ISO 9001 is the most widely used International standard in the world. It streamlines and documents Arctiko’s working processes and ensures that production always meets the high quality expectations of Arctiko’s partners.
Arctiko uses the ISO 9001 standard in all business processes within R&D, sales, marketing, manufacturing and with continuous monitoring and optimization of business processes and manufacturing methods. This ensures that in all areas, not just commercial applications, Arctiko will meet customer expectations/requirements in communications, documentations, deliveries and administration.
ISO 13485 is a standard for the design and manufacture of medical equipment. It is an independent standard certification that is generally harmonized with ISO 9001. The standard has been prepared in accordance with the European Commission with a view to the essential requirements of EU directives for medical devices and CE marking.
For Arctiko, the ISO 13485 is a quality management system ensuring that our products meet the EU directive 93/42/EEC for medical devices. Class I devices are approved by Arctiko, whereas Class II equipment must be approved by an external certification company. For both classifications, Arctiko has prepared a technical file verifying that the equipment meets the essential requirements of EU directive 93/42/EEC for medical devices and CE marking.

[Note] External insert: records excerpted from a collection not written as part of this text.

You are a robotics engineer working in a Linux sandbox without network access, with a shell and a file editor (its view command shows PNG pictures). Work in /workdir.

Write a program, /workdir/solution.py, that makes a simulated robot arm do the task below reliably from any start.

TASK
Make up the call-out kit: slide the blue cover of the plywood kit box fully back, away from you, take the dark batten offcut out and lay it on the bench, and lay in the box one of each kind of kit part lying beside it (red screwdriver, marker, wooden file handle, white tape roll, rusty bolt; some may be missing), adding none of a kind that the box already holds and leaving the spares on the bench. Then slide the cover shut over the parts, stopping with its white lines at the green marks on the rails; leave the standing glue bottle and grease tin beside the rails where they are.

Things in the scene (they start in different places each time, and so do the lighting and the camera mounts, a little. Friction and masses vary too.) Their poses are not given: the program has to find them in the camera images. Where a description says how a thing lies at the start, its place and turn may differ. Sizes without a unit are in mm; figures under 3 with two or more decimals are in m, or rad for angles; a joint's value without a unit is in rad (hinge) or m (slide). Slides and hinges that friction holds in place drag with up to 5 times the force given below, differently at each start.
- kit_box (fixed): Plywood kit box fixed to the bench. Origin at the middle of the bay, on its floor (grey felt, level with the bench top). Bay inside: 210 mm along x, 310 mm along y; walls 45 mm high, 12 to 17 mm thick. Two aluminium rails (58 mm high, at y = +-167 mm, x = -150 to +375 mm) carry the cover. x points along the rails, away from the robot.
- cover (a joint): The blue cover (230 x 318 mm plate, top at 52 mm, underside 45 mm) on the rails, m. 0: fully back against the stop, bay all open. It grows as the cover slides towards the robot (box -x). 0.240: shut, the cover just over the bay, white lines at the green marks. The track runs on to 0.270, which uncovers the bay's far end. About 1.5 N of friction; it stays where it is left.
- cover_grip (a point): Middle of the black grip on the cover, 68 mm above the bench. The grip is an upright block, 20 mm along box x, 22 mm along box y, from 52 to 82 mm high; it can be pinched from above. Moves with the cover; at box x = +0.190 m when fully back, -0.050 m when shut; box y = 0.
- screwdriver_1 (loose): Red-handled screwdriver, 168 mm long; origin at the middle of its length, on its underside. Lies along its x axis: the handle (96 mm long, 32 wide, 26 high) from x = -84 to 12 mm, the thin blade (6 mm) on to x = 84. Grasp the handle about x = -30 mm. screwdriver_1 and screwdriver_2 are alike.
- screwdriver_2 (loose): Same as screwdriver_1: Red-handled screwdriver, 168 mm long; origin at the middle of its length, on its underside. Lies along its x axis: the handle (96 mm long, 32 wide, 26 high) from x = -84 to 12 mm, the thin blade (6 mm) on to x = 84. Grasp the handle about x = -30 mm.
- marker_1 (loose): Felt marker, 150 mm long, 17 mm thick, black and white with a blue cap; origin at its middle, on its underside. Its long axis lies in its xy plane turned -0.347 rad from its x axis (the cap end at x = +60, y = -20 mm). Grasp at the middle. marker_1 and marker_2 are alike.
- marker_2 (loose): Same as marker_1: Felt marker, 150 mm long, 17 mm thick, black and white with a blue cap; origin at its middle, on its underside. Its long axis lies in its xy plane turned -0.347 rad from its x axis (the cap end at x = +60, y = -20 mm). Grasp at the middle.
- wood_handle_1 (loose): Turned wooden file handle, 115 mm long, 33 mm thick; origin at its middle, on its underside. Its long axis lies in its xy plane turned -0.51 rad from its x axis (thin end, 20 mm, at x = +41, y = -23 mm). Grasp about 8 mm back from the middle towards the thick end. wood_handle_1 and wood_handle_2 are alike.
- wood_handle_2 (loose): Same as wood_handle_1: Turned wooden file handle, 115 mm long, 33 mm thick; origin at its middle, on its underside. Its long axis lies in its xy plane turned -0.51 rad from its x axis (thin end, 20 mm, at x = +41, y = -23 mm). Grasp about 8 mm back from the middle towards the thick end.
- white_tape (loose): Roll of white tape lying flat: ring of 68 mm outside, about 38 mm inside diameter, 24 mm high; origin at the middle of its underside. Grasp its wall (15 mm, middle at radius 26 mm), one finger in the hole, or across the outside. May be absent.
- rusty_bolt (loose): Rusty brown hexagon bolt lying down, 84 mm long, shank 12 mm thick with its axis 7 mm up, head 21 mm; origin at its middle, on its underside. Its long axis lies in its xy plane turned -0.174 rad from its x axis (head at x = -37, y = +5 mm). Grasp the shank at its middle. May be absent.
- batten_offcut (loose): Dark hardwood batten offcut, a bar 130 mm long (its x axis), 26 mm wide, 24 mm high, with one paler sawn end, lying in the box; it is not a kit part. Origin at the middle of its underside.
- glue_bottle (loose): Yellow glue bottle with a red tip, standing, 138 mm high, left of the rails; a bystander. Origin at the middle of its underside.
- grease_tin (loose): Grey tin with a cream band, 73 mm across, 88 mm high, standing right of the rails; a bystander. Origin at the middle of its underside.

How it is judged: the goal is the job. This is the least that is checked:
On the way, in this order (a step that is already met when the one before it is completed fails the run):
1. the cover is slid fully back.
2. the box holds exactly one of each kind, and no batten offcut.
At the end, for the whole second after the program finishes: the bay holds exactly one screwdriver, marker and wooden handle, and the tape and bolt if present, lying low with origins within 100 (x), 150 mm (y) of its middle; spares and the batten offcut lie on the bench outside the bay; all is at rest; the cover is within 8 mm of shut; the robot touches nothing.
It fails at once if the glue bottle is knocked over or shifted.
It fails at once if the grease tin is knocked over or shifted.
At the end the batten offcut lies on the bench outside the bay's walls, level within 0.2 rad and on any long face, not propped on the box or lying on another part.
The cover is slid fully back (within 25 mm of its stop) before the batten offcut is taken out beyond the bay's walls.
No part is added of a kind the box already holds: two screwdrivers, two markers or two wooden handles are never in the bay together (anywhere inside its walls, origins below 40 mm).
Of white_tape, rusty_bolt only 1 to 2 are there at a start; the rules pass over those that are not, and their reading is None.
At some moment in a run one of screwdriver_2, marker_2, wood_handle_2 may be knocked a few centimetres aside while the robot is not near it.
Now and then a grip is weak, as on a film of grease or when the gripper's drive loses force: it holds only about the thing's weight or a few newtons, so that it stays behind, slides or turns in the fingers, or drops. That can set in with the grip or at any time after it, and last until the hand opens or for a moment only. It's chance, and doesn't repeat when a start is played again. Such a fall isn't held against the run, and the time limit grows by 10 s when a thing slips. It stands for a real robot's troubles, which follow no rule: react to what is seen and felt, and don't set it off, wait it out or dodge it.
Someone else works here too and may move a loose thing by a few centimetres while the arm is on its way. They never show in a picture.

Certification ensures that when choosing Arctiko products classified as Class I and II medical devices, Arctiko’s customers can trust our statements of high quality at all times.
Medical devices directive
Again Arctiko has raised the bargain and achieved the EU directive 93/42/EEC for medical devices & CE marking for Class II equipment.
This ensures that Arctiko partners and customers at any time can trust our statements of high quality when choosing Arctiko products which are classified as Medical devices class I and Class II. Having this certification is also known as a “Symbol of Safety” worldwide.